El Tribunal Constitucional fue muy claro al afirmar que es absolutamente legal la criminalización de la difusión de discursos o doctrinas que justifiquen un genocidio. El negacionismo de este crimen de lesa humanidad es un modo de justificación y ayer la presidenta de la Comunidad de Madrid, Isabel Díaz Ayuso, una mujer que piensa que el conflicto entre Israel y Palestina es una cuestión de derechas e izquierdas.

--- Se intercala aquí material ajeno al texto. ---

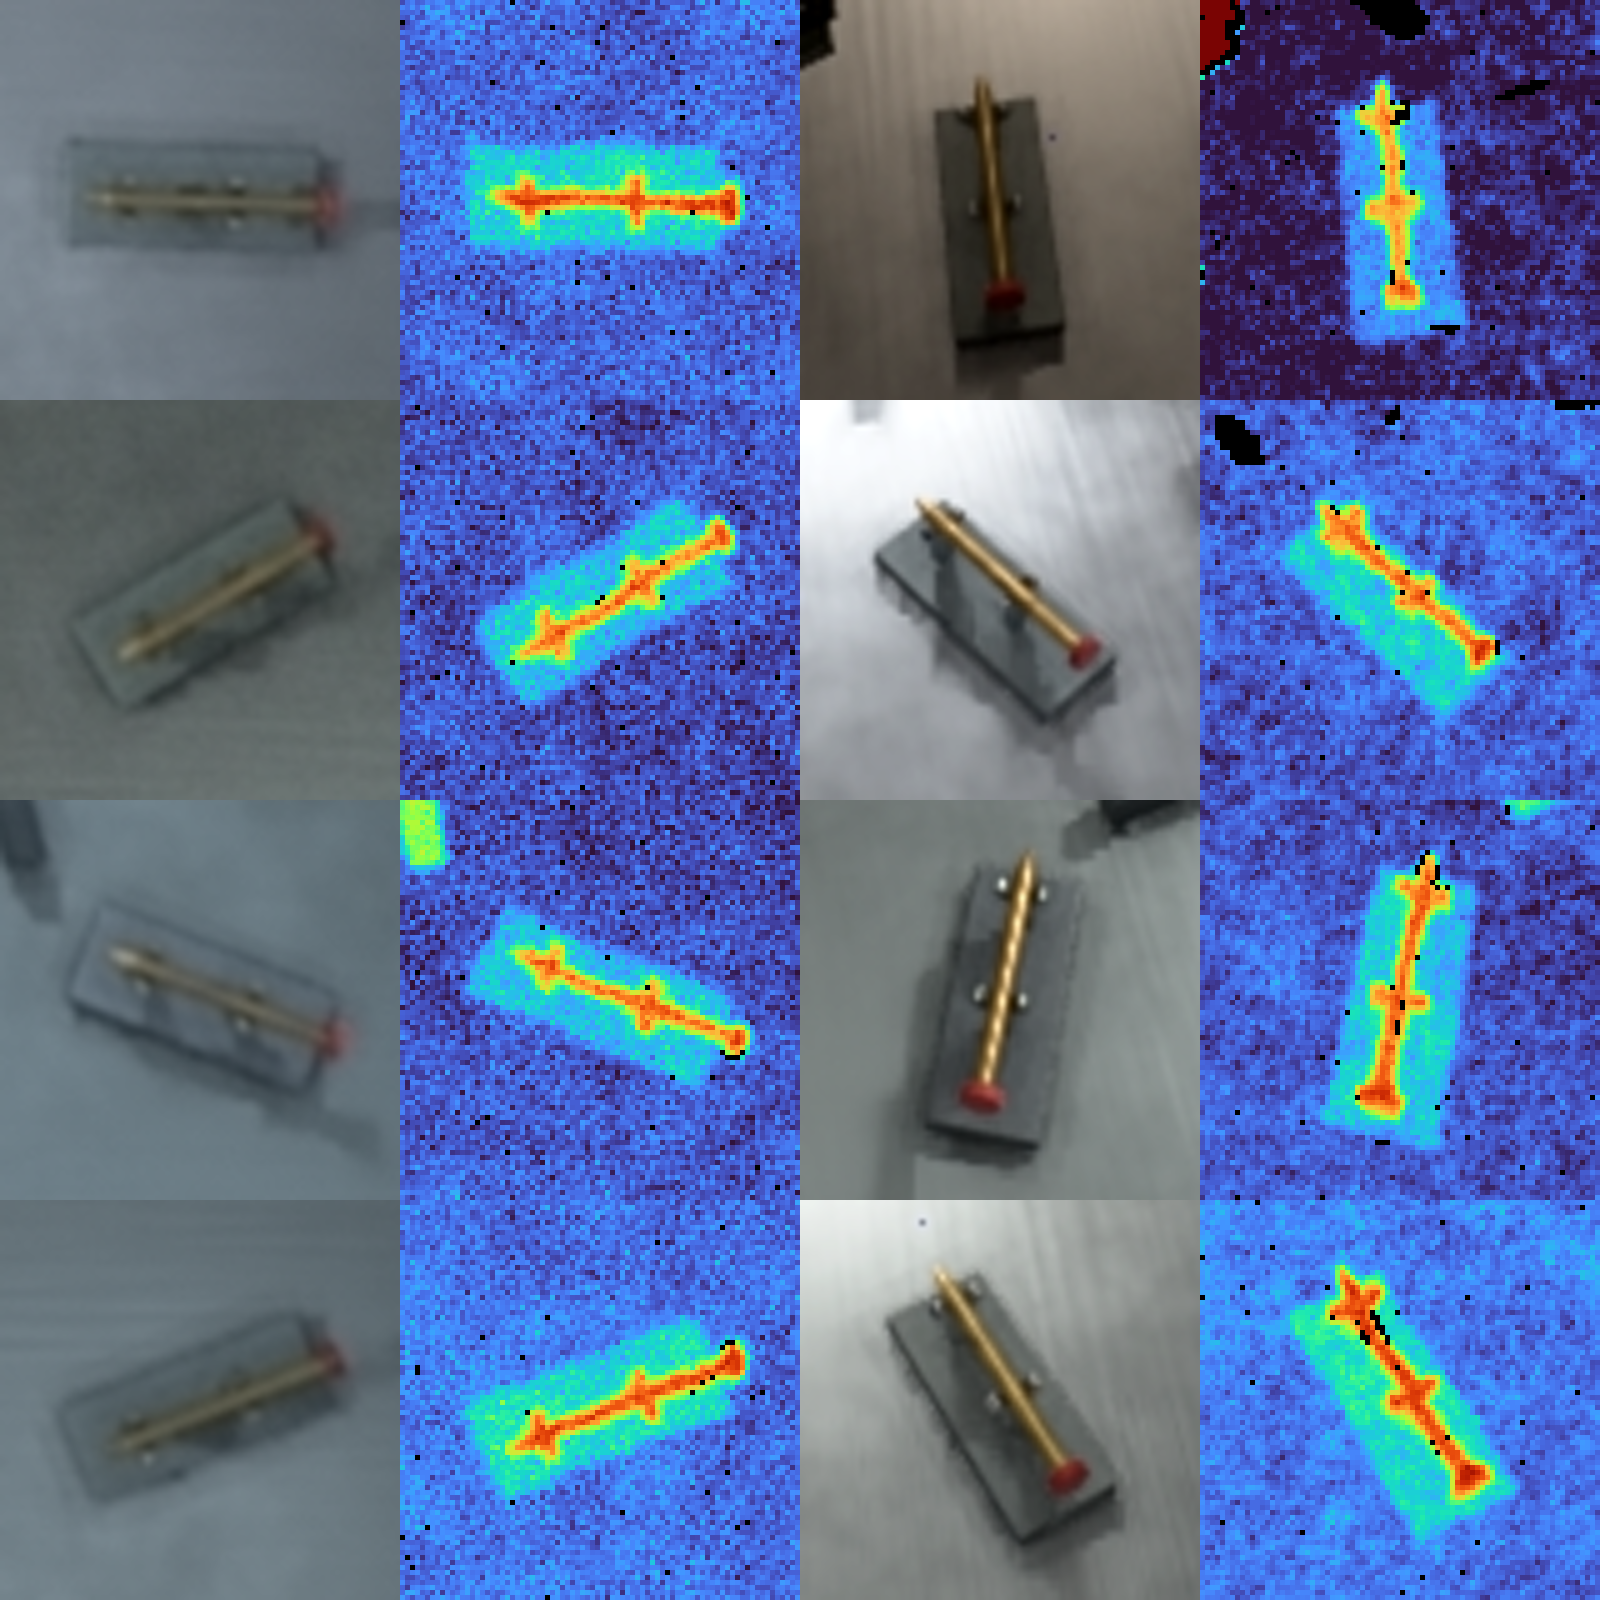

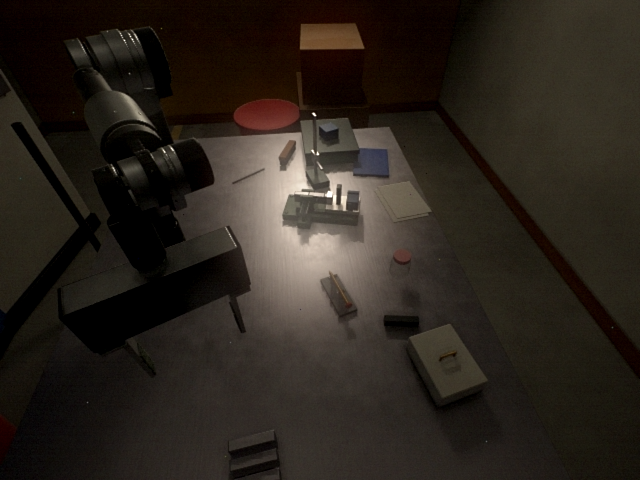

Hay que reconocer que Isabel Díaz Ayuso tiene un talento indiscutible: convertir cualquier hecho noticioso en un campo de batalla ideológica. Lo ha hecho con la pandemia, con los impuestos, con las competencias autonómicas y, más recientemente, con el episodio menor de protesta legítima durante la Vuelta Ciclista a España. Lo que para la mayoría fue una interrupción incómoda, para la presidenta madrileña se convirtió en una metáfora épica sobre antisemitismo, terrorismo y el supuesto colapso moral de España.

En un discurso cargado de referencias históricas y comparaciones improbables, Ayuso vinculó las protestas en la competición ciclista con la masacre de los Juegos Olímpicos de Múnich de 1972, con la financiación de Hamás y con la violencia de ETA. La conexión lógica es inexistente, pero la emocional resulta potente: su objetivo no es explicar los hechos, sino encuadrarlos en un relato donde España aparece como víctima de una ola de barbarie y ella como la voz que se atreve a denunciarlo.

La política de Ayuso, un espectáculo permanente

Ayuso ha construido su carrera y su liderazgo sobre esta capacidad para dramatizar lo cotidiano. Una protesta justa y legítima se transforma en un síntoma del antisemitismo global. Un debate fiscal en Bruselas se convierte en una cruzada contra el intervencionismo socialista. Su estilo recuerda más a un activista combativo que a una presidenta autonómica. El problema no es la retórica per se, sino el vacío que esconde: detrás de las frases incendiarias rara vez hay un plan de acción, y menos aún una política coherente.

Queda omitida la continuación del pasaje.